Der Frauenanteil in der Kölner Domschatzkammer ist ein völlig anderer
Man muss Leonie Becks, die Leiterin der Domschatzkammer, nun nicht gleich für eine Lutheranerin halten, weil sie ihren kleinen Sonderausstellungsbereich für zehn Werke der Künstlerin Käthe Kollwitz öffnete. Aber der Frauenanteil in der Domschatzkammer dürfte sich dadurch spürbar verändert, vielleicht sogar verdoppelt haben. Zu den feingliedrigen biblischen Marien gesellen sich dort bis in den September hinein bäuerliche Mütter und stämmige Arbeiterfrauen, die Kollwitz auf unnachahmliche Weise um ihre Kinder trauern oder kämpfen lässt.

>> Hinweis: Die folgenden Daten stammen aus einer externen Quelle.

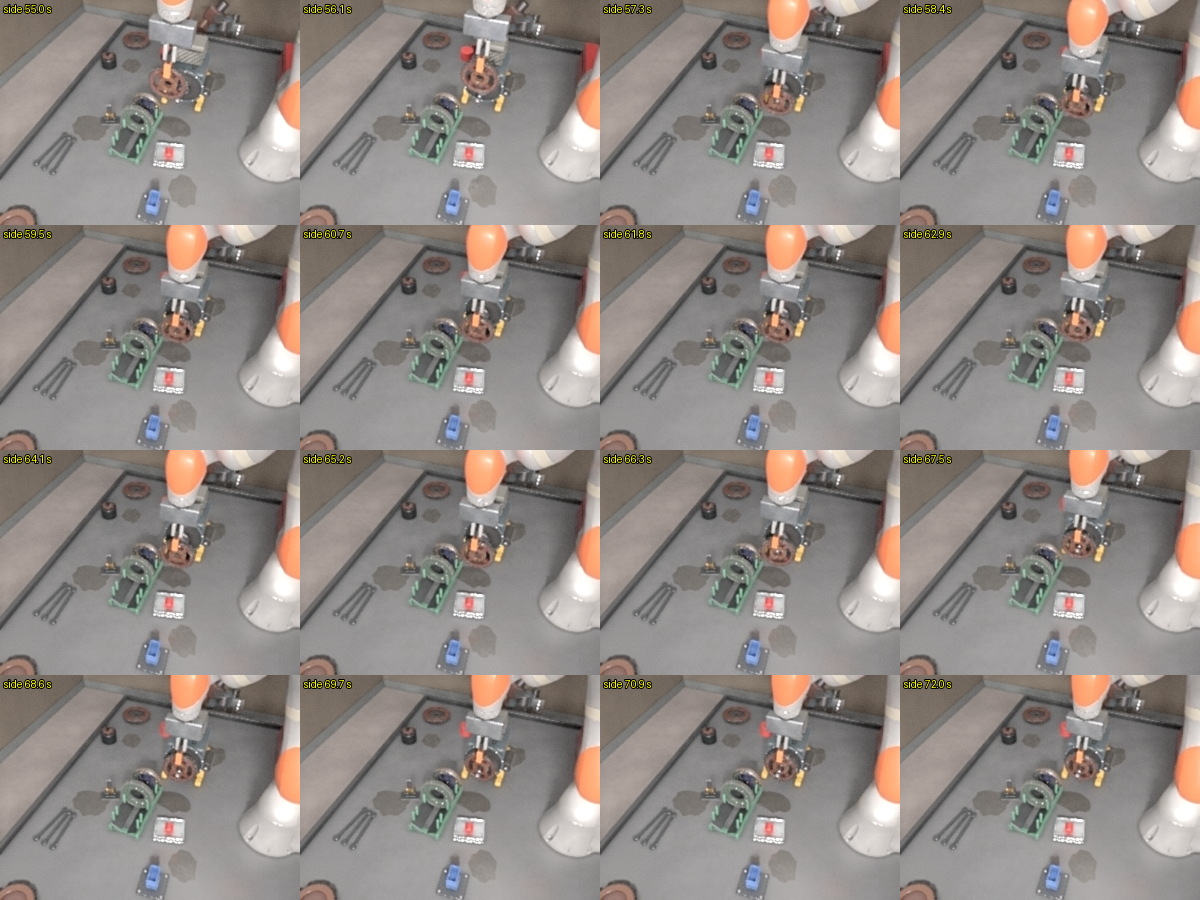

Möglich wird diese Begegnung durch die aktuelle Schließung des renovierungsbedürftigen Käthe-Kollwitz-Museums in Köln. Für die Dauer der Bauarbeiten suchte Katharina Koselleck, Direktorin des Hauses, Partner, um ihre Sammlung weiterhin zeigen zu können, und fand sie außer im Museum Ludwig und (ab Herbst) dem Wallraf-Richartz-Museum auch in der Domschatzkammer. Die Auswahl der Werke überließ Koselleck deren Leiterin, freilich nicht ohne Bauchschmerzen. Bei Becks geht Kollwitz, die überzeugte Sozialistin, beinahe als christliche Künstlerin durch – um Verwechslungen zu vermeiden, warnt der Saaltext, die gezeigten Werke seien keinesfalls „als Illustrationen religiöser Inhalte zu verstehen“. Vielmehr greife Kollwitz christliche Bildtraditionen auf, um sie in einen weltlichen Zusammenhang zu versetzen.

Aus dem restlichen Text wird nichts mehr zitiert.